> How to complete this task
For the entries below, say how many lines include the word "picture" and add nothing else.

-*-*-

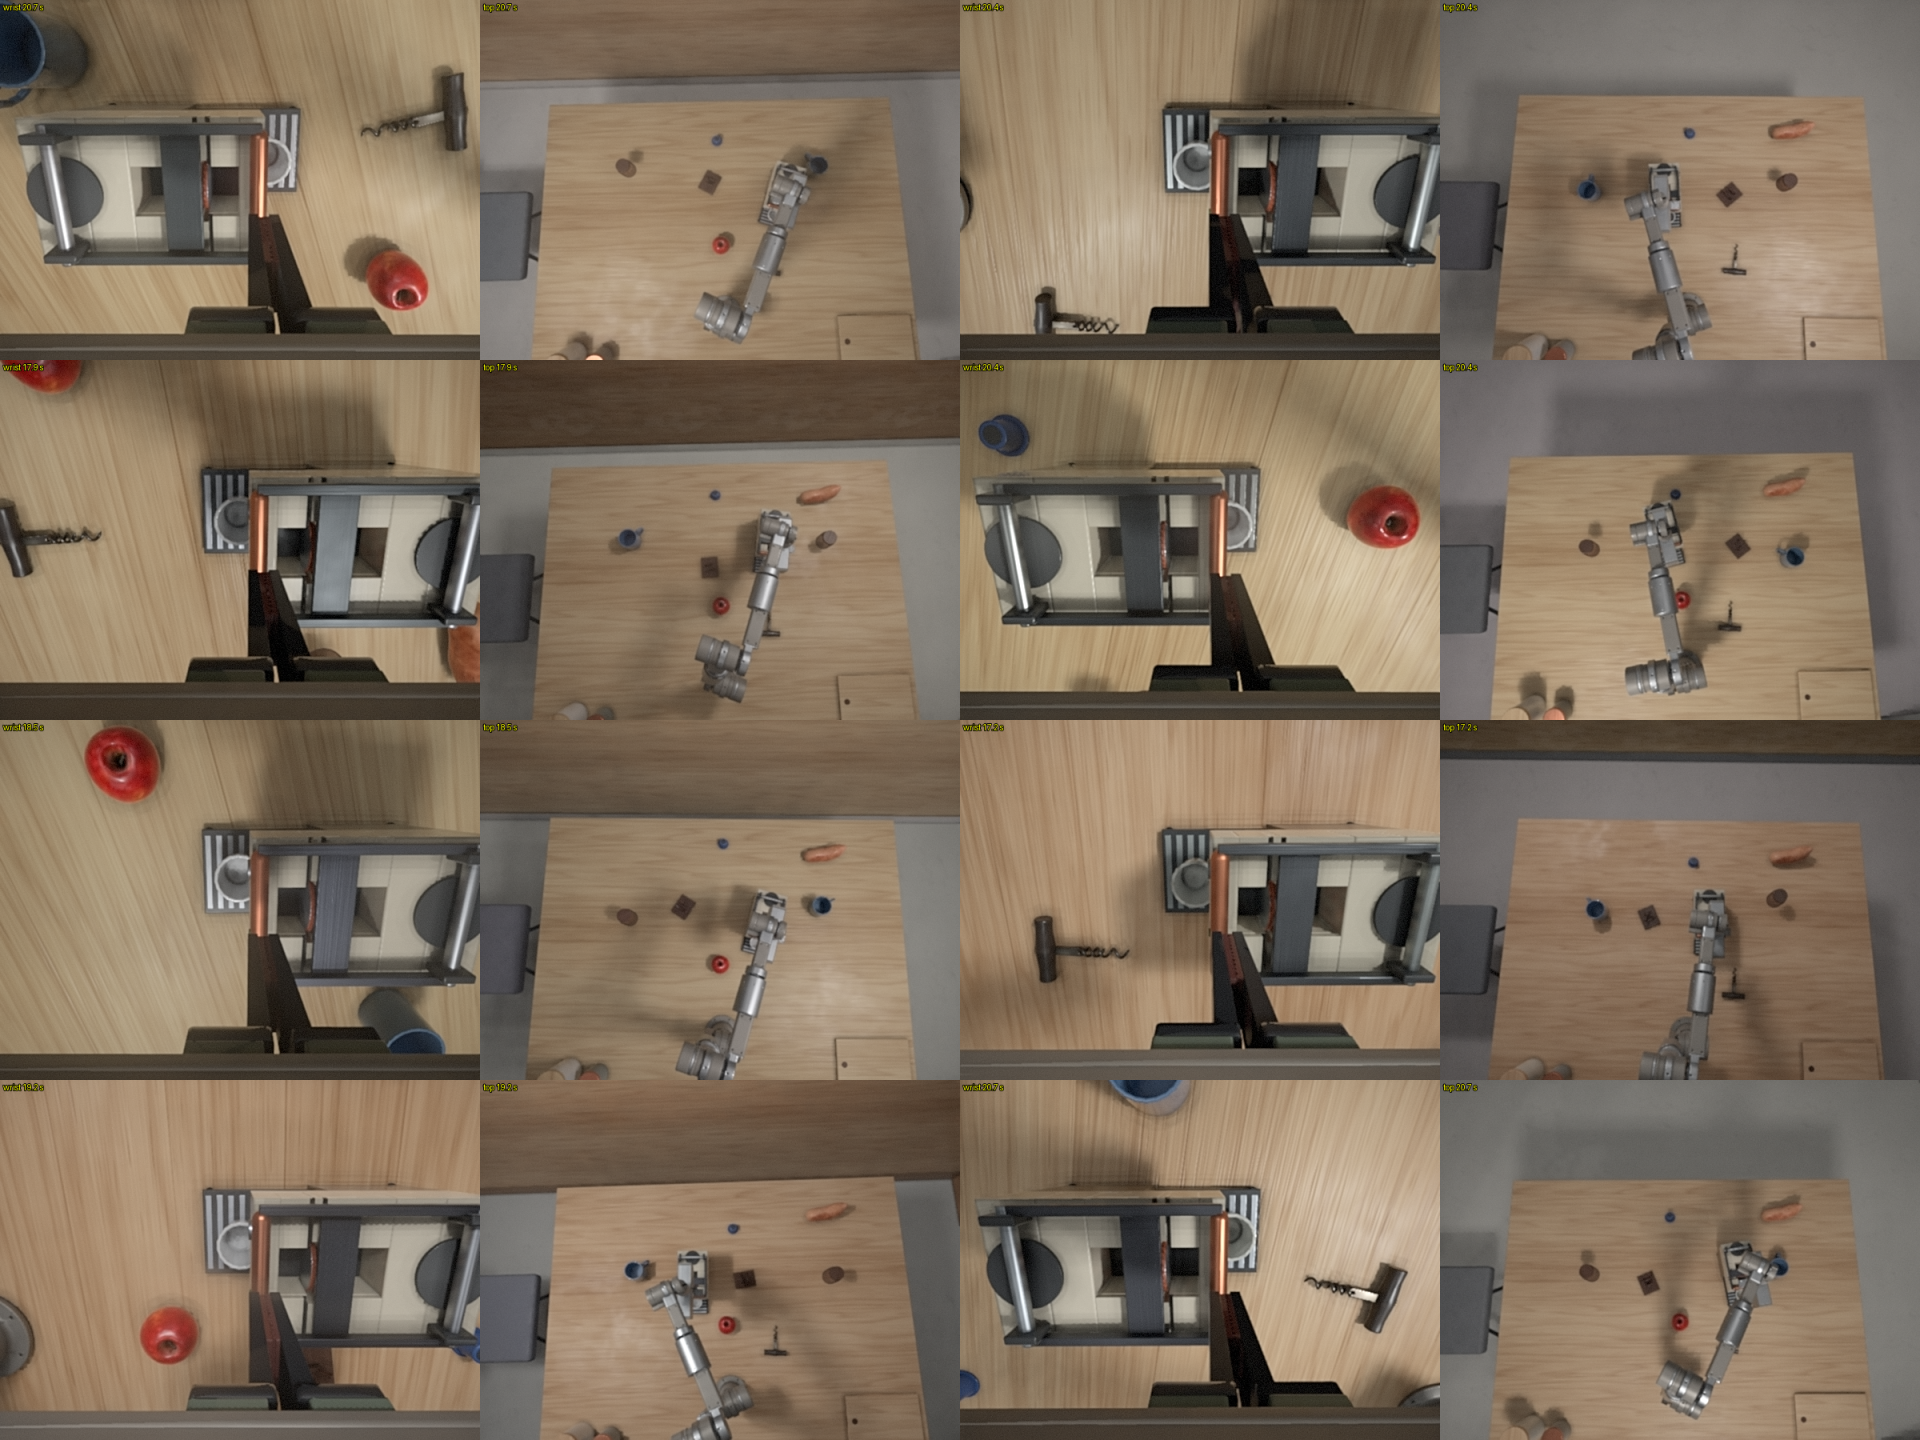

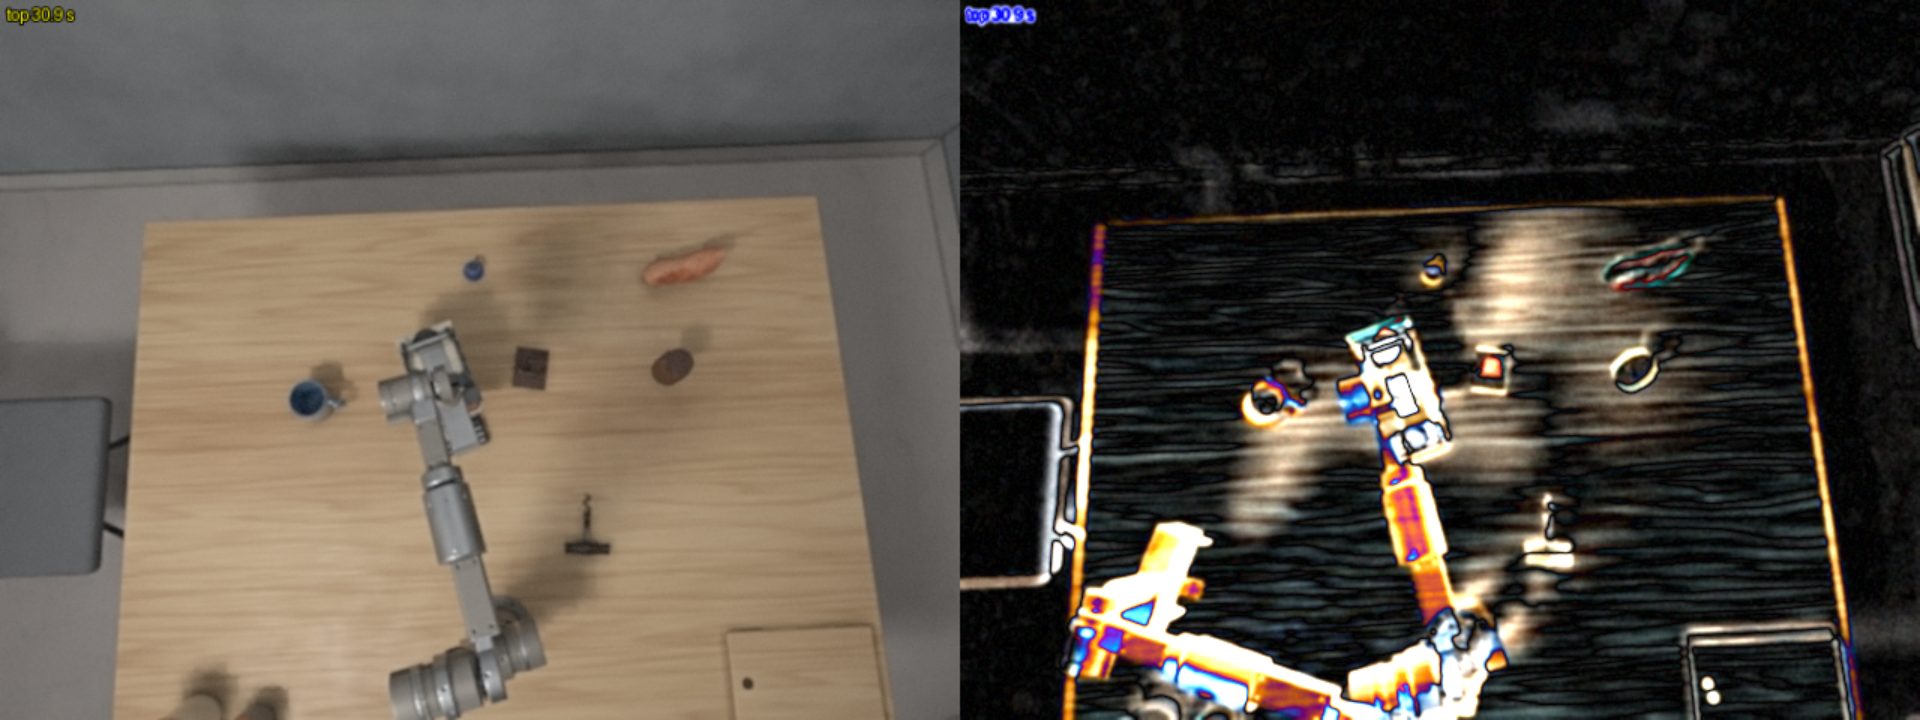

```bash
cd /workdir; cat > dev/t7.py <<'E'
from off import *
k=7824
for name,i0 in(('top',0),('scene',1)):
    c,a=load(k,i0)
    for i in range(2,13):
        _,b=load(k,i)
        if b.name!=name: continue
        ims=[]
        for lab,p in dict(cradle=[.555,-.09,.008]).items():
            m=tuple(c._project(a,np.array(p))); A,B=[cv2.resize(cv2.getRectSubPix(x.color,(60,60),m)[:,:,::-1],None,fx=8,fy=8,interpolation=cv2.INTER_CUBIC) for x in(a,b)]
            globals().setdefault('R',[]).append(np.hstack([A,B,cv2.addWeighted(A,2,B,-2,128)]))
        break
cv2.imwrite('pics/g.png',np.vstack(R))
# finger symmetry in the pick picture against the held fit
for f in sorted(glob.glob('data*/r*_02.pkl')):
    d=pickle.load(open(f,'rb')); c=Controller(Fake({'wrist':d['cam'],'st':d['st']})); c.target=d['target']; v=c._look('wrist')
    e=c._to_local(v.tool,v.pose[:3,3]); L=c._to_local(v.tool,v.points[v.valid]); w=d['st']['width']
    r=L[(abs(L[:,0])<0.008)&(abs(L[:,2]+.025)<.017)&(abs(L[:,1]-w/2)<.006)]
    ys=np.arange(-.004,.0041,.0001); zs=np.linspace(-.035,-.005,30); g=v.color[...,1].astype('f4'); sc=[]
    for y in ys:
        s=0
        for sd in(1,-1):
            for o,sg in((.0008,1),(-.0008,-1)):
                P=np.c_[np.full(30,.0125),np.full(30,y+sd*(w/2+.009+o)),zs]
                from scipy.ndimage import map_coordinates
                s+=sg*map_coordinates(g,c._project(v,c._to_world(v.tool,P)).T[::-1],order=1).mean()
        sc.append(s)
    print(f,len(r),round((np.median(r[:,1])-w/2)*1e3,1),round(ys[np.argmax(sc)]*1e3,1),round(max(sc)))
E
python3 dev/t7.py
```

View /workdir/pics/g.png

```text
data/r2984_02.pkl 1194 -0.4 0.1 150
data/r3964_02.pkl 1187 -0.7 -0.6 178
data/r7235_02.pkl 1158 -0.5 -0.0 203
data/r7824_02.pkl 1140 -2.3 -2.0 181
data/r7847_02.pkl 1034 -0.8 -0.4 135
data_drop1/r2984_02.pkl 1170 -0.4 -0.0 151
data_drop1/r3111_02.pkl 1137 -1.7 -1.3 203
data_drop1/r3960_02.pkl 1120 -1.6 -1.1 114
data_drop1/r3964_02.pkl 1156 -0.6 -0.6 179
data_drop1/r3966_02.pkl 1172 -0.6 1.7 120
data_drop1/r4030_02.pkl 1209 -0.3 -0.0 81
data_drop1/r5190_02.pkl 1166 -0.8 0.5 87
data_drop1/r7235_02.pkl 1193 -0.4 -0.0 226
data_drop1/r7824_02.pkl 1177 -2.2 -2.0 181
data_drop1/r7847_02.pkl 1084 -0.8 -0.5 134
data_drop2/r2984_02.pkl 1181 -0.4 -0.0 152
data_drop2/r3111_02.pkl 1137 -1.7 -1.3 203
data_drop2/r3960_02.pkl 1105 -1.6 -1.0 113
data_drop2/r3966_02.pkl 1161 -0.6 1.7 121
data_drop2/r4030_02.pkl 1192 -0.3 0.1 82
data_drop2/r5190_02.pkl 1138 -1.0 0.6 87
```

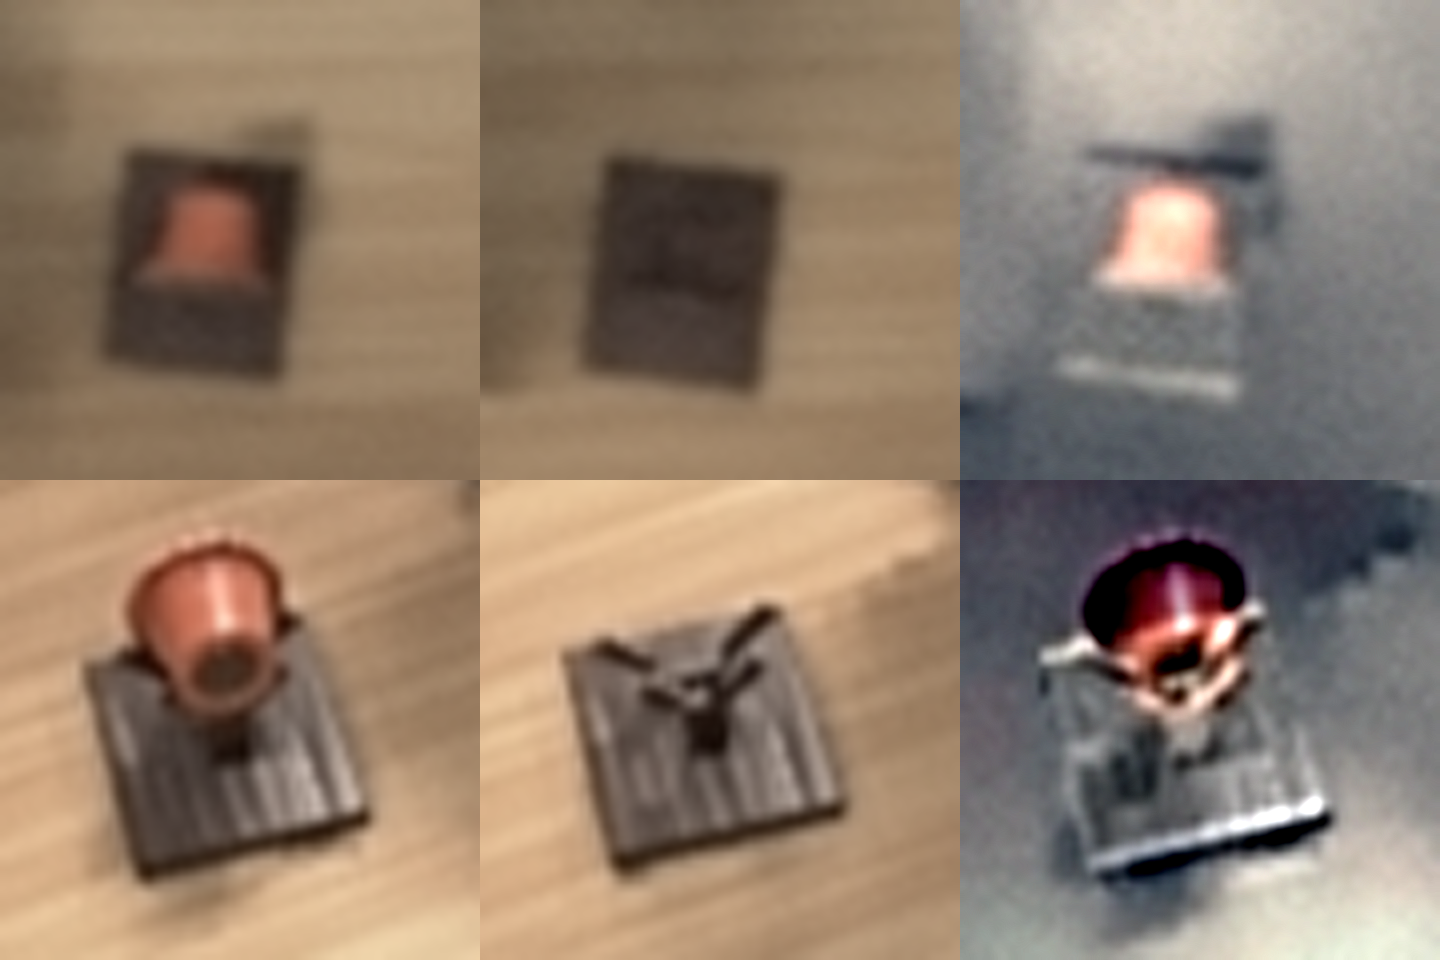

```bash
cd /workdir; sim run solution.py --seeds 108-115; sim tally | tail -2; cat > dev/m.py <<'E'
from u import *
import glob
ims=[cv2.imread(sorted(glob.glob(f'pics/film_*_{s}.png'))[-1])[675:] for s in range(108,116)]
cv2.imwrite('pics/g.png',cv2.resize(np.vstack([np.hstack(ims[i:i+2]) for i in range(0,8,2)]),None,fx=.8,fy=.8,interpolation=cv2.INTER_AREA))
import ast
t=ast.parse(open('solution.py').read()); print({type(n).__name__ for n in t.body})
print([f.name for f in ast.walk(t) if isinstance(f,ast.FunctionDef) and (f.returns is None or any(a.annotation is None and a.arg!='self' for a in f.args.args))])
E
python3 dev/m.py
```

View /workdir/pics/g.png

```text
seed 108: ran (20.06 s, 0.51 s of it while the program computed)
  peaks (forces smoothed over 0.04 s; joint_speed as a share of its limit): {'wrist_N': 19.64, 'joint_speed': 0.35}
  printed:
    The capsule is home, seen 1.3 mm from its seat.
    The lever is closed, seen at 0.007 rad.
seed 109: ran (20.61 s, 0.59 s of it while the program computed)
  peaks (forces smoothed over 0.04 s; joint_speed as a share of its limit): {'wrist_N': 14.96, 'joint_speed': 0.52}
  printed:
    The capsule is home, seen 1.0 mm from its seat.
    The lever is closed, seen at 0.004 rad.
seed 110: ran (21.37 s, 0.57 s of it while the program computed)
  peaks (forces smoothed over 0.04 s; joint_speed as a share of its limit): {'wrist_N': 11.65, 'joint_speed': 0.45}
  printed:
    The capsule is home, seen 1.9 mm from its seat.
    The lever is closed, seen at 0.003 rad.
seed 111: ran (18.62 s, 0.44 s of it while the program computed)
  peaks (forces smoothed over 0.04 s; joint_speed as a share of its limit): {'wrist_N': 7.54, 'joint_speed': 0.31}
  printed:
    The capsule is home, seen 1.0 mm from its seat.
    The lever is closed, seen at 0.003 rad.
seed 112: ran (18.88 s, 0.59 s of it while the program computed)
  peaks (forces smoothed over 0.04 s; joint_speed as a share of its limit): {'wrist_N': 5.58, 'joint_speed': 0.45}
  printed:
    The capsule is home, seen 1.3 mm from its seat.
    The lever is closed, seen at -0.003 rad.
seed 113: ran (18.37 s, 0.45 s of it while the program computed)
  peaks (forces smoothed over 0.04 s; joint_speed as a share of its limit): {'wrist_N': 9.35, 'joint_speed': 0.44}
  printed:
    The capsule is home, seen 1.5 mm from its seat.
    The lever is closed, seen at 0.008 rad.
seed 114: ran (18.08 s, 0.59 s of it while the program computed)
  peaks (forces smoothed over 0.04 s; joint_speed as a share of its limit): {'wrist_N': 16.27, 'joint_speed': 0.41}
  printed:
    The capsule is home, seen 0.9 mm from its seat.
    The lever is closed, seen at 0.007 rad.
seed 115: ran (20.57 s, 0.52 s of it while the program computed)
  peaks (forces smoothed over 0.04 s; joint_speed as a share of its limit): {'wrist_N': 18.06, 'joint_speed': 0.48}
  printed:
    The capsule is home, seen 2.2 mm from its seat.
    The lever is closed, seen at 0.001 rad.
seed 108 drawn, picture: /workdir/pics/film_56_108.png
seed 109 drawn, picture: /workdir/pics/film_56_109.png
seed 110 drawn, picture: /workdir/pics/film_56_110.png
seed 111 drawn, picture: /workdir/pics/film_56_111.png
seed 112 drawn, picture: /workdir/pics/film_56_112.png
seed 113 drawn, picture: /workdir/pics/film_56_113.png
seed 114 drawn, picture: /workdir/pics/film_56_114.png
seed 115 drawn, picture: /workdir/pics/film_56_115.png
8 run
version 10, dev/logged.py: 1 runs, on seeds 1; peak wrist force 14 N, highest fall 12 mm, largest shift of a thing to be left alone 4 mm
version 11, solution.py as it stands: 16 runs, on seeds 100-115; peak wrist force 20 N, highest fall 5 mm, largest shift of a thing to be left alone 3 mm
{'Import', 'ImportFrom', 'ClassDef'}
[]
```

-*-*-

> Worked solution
9